Opening the two-day conference, Mr. Sarkozy blamed financial speculators for encouraging a system fuelled on debt. He called financial capitalism based on speculation "an immoral system" that had "perverted the logic of capitalism."

"It's a system where wealth goes to the wealthy, where work is devalued, where production is devalued, where entrepreneurial spirit is devalued," he said.

The difference

Ms. Merkel singled out the American budget deficit and China's current account surplus — the difference between exports and imports — as problems upsetting the global economy. "We would be making an error if we were content to look solely at financial markets," she said.

In a severe critique of policies adopted by most governments including the U.S. and several European states — Germany has stubbornly refused to follow the British and French example of injecting massive doses of taxpayer money into expensive bailouts — she deplored huge debts that governments are accumulating to spend their way out of the present crisis. However Ms. Merkel conceded that there seemed to be "no other possibility" for the moment.

France's ambition

This conference is a reflection of France's ambition to create a new model for capitalism in the aftermath of the global financial crisis. Initially billed as a summit, the Paris meeting titled "New World: Values, Development and Regulation" was downgraded to a conference with no decision-making powers after the Czech Republic, which took over the European Union's six-month rotating presidency on January 1, expressed some irritation at continued French grandstanding. Mr. Sarkozy wants to play a continued leadership role in the eurozone. As a result of the downgrading, very few world leaders chose to attend — in addition to Mr. Sarkozy and Ms. Merkel, only Liberian President Ellen Johnson-Sirleaf was present.

"Change investment pattern"

Mr. Blair told participants that investment patterns must be changed.

"We must invest in the future," Mr. Blair said, and called for funds to be put into renewable energy, science, innovation and education.
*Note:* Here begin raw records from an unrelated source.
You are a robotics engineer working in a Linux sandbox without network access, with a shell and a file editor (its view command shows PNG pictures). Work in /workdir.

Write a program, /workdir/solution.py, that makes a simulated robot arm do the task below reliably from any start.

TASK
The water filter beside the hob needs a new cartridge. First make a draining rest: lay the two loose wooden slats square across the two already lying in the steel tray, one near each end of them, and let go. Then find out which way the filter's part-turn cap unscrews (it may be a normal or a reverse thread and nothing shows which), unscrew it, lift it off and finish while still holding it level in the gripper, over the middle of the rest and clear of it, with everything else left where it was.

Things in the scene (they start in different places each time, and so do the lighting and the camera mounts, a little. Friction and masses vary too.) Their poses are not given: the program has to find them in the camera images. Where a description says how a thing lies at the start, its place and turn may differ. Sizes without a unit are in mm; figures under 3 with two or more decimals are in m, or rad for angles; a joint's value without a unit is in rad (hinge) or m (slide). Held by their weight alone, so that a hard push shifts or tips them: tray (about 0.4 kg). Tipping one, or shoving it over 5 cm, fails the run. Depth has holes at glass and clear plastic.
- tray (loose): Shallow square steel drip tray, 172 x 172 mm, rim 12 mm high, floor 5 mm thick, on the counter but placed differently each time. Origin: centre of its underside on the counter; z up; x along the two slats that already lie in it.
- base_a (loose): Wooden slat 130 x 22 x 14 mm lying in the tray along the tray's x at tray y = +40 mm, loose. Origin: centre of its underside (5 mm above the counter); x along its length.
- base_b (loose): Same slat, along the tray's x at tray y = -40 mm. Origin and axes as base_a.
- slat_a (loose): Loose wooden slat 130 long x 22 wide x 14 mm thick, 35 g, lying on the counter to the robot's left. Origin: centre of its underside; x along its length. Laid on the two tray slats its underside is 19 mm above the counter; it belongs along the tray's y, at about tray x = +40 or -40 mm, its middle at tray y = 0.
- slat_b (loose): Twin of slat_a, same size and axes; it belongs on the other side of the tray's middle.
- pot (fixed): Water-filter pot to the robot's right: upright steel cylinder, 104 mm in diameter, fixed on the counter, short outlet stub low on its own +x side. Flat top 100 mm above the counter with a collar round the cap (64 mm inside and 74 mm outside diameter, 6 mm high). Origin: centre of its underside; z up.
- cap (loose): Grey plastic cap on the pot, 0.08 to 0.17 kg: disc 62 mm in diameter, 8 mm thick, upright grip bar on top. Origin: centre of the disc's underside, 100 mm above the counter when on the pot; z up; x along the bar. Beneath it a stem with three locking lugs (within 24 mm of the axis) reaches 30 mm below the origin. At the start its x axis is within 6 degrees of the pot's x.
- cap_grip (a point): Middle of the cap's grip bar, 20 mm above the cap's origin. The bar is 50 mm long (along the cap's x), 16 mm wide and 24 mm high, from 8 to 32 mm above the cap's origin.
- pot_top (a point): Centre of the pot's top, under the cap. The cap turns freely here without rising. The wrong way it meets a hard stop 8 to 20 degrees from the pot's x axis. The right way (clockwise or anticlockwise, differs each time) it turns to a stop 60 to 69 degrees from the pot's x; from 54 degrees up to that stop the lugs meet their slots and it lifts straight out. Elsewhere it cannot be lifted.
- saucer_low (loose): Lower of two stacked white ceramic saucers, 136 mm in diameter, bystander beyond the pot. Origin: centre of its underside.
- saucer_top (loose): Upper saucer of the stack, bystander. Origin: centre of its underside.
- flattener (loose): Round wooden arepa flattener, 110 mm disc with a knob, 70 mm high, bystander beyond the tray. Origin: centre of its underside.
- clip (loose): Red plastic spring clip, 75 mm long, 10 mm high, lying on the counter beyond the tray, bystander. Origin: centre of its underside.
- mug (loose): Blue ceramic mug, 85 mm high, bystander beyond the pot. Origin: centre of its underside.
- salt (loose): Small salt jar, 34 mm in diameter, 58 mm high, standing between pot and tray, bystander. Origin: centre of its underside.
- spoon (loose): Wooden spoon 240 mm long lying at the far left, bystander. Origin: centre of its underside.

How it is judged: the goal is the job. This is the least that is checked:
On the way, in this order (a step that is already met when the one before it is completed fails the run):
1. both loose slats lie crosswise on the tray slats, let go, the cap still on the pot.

Mr. Kamal Nath criticised subsidies offered by developed countries, especially in the agricultural sector, as a factor that prevented a just and homogeneous development of globalisation that was inclusive. He described "ensuring distributive justice" as being "one of the biggest challenges" facing India. "We have to look at globalisation as calibrated globalisation and talk about flaws in the system," Mr. Kamal Nath said.